Last year, Easter Sunday was Mum’s birthday, We had a barbie and then Mum and I went down to the hospital for Mum’s chemo. Mum wrote in her diary…
Easter Sunday, back to the hospital for another session of chemo, made sure I left with plenty of anti-nausea tabs, they provided a roast lunch this time and surprise I was able to eat most of it, made Kim feel a bit teary poor baby, I didn’t realise that my not eating was causing her so much worry.
Tomorrow we are having a barbie at Vonnies and it will be another first, another milestone to be gotten through in this first year of living without Mum.
When Mum was having treatment at the hospital, quite often we would have an hour or so between appointments and so we would hang around in town as it was too far to go back home. Often we would browse away some time in camera shops together, drooling over the latest DSLR’s. Mum wanted to buy me a DSLR but we decided to wait until we went to Sydney together. Mum died three weeks before we were due to leave.

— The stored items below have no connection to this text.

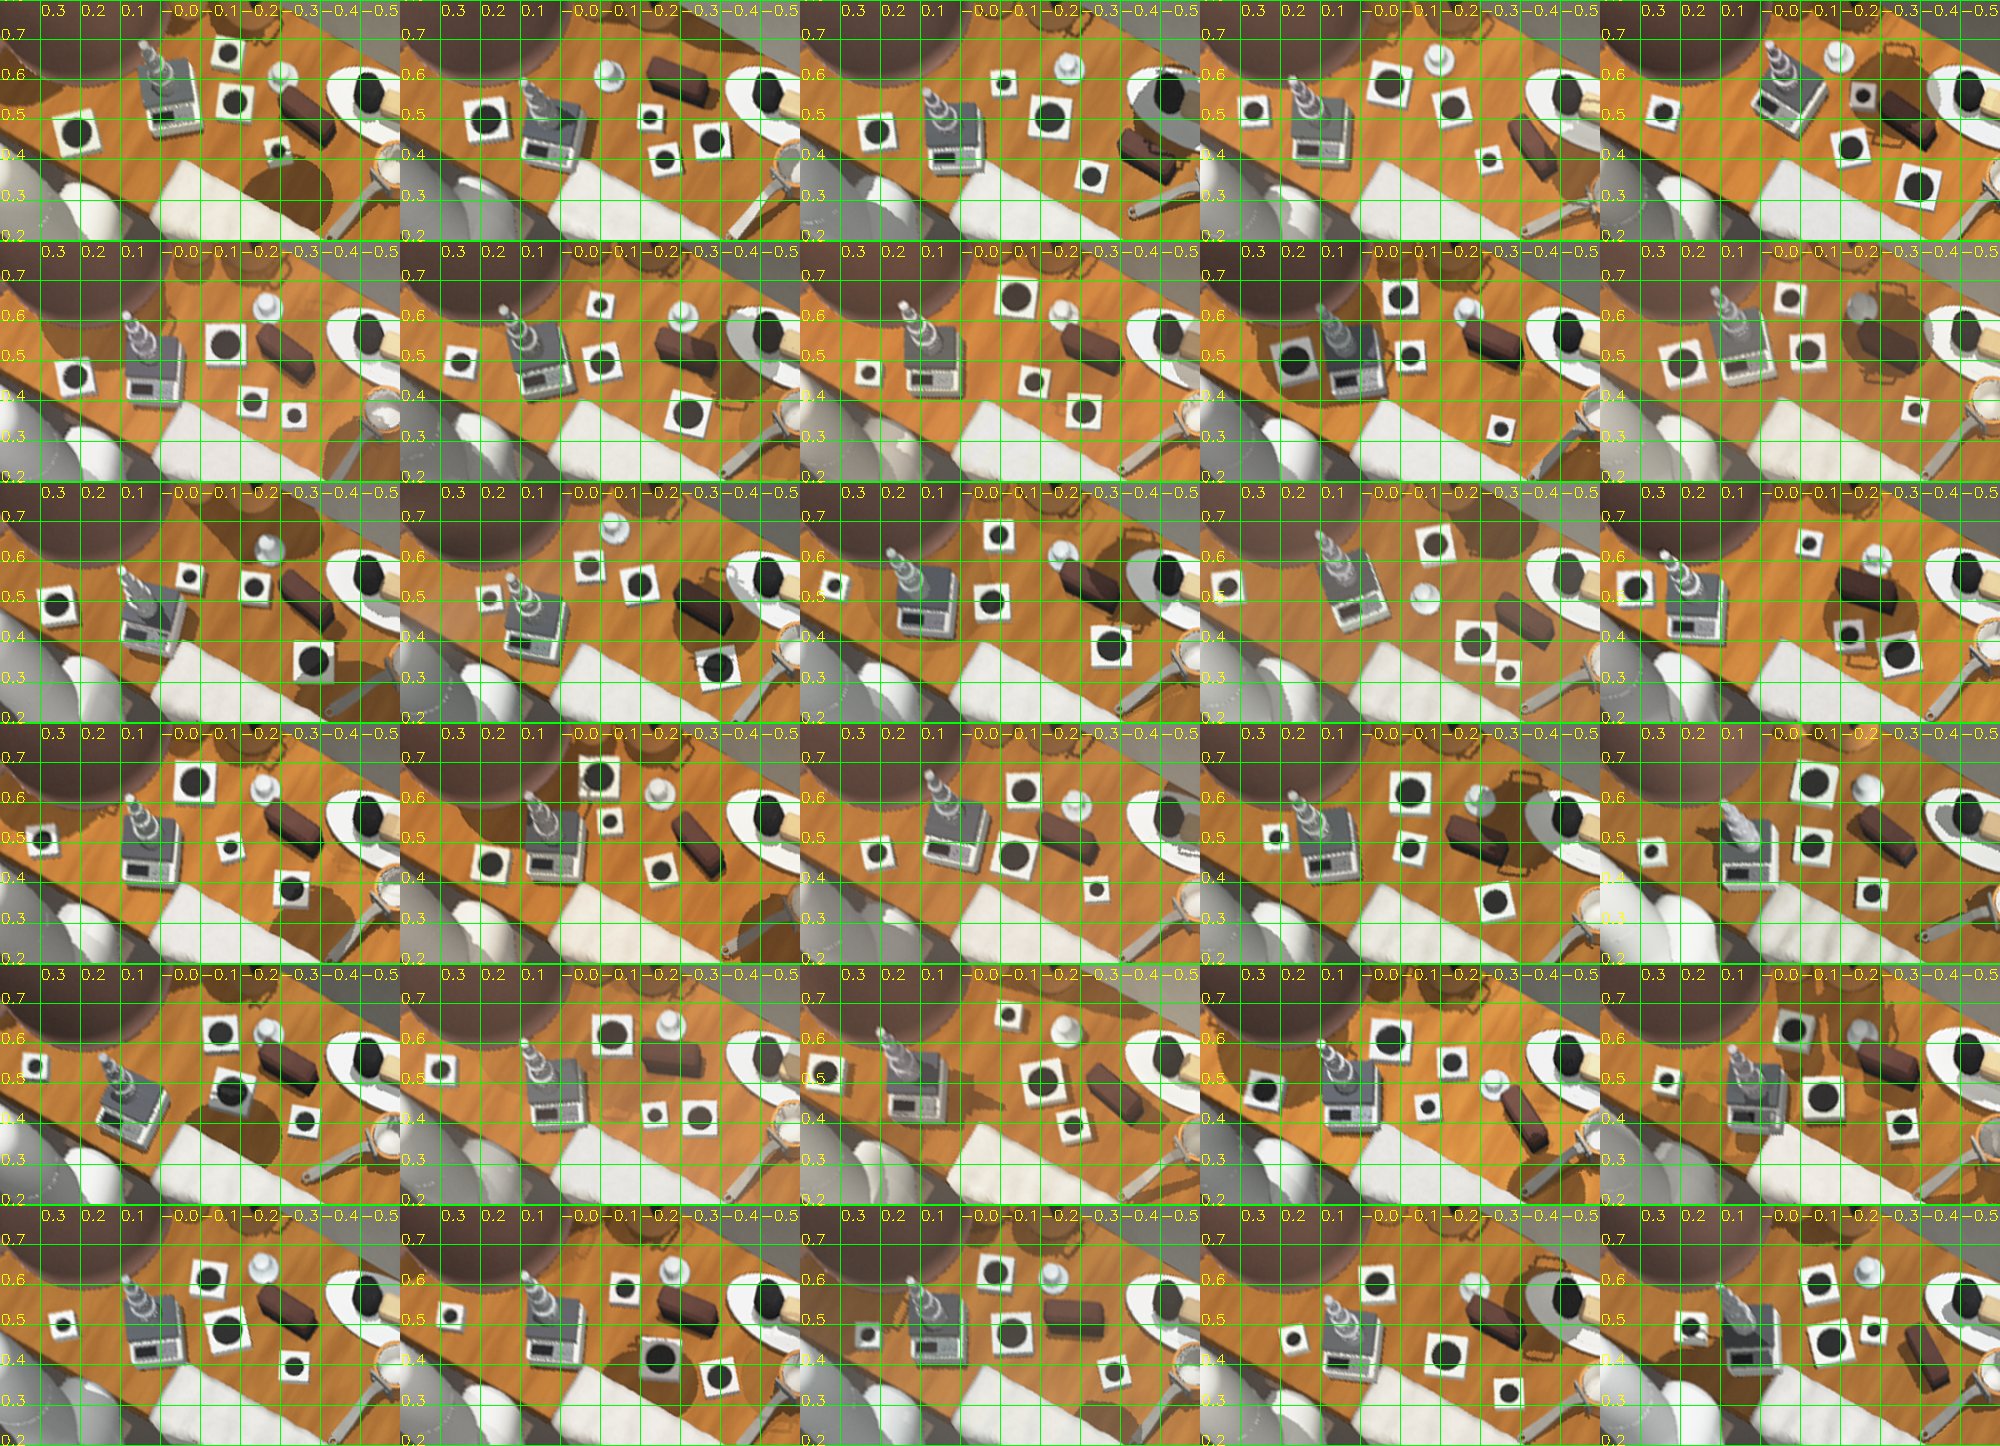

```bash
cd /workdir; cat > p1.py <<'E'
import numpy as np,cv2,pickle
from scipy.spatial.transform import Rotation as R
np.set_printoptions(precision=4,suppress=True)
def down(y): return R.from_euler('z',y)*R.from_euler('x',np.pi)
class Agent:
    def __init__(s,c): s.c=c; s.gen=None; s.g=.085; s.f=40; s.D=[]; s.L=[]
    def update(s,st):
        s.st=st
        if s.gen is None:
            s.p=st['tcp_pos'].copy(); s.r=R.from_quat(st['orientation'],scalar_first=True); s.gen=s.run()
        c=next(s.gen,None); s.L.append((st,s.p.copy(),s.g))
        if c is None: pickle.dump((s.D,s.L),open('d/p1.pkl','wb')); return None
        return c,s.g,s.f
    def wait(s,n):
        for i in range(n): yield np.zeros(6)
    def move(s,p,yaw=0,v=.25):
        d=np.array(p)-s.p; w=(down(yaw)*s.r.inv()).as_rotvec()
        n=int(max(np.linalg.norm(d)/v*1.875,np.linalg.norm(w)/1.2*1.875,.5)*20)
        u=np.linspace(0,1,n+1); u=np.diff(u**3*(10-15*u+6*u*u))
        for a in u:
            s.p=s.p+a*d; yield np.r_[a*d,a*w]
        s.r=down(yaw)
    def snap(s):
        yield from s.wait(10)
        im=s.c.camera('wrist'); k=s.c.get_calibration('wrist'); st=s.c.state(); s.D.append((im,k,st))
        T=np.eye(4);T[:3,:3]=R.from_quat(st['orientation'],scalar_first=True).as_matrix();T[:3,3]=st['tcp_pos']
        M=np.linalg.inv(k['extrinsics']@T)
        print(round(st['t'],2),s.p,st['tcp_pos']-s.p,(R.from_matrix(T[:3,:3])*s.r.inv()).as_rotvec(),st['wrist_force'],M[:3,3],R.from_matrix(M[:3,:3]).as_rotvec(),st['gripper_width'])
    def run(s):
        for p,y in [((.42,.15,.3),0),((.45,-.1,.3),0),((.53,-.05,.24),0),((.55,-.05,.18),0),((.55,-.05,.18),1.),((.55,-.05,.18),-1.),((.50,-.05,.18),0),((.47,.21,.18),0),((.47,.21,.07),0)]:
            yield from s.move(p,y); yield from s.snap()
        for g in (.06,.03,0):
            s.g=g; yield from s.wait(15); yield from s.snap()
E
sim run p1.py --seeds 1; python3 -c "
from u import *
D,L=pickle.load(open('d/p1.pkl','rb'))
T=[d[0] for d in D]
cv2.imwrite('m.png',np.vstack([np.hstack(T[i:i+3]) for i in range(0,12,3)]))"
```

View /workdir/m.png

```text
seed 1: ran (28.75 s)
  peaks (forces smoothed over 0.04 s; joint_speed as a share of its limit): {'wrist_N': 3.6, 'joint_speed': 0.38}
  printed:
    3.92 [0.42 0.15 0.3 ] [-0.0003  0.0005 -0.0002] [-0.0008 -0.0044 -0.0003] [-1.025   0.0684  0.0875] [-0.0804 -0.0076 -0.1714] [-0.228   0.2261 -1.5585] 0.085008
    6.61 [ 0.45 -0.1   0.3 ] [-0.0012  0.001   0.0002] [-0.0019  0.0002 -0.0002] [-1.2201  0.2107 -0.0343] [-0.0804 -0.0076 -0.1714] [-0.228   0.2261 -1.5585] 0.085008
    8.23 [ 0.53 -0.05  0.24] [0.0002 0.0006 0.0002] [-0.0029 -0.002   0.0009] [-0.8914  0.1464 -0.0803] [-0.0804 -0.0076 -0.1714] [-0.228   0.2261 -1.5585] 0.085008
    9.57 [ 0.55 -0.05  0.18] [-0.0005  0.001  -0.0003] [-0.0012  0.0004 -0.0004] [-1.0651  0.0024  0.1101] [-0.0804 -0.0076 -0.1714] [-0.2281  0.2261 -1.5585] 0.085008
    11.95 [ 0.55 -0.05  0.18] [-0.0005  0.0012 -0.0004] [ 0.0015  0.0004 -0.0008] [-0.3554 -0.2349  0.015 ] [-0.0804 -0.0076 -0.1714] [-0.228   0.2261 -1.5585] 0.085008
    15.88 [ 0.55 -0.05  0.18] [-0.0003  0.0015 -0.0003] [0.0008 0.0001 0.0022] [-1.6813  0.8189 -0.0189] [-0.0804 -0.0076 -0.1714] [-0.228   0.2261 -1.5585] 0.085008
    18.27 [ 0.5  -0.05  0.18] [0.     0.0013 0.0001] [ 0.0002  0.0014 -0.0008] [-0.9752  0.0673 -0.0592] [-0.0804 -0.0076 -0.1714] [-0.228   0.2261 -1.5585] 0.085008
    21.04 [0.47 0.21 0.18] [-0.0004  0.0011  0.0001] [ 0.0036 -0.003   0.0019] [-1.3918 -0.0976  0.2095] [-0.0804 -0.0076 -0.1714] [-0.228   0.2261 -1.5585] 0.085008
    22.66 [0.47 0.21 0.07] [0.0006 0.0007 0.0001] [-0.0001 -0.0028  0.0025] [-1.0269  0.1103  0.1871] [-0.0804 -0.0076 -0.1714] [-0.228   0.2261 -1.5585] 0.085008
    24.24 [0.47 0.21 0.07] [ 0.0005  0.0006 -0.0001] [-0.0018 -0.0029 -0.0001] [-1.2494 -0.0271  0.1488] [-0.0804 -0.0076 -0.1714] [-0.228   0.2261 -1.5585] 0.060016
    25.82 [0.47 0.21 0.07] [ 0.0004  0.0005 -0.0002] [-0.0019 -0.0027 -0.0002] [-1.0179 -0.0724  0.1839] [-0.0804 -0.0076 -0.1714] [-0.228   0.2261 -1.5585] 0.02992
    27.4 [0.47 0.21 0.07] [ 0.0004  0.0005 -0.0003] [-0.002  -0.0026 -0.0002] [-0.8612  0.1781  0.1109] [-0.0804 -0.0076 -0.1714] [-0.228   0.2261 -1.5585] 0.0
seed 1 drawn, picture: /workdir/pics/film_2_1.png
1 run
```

So it was with mixed emotions that Vonnie and I went camera shopping a couple of days ago. If I hadn’t had Veronica there to explain the lenses and give me a gentle push, I think I would have kept on dithering and not bought a camera at all. It has been very hard emotionally to spend some of my inheritance on such an extravagence as a new camera. But I could also feel Mum telling me that It was now or never Kimmy.
So I leaped off the cliff and bought a Nikon D90 with a very good 200mm lens.
Time to step it up a notch I think and take my photography to the next level.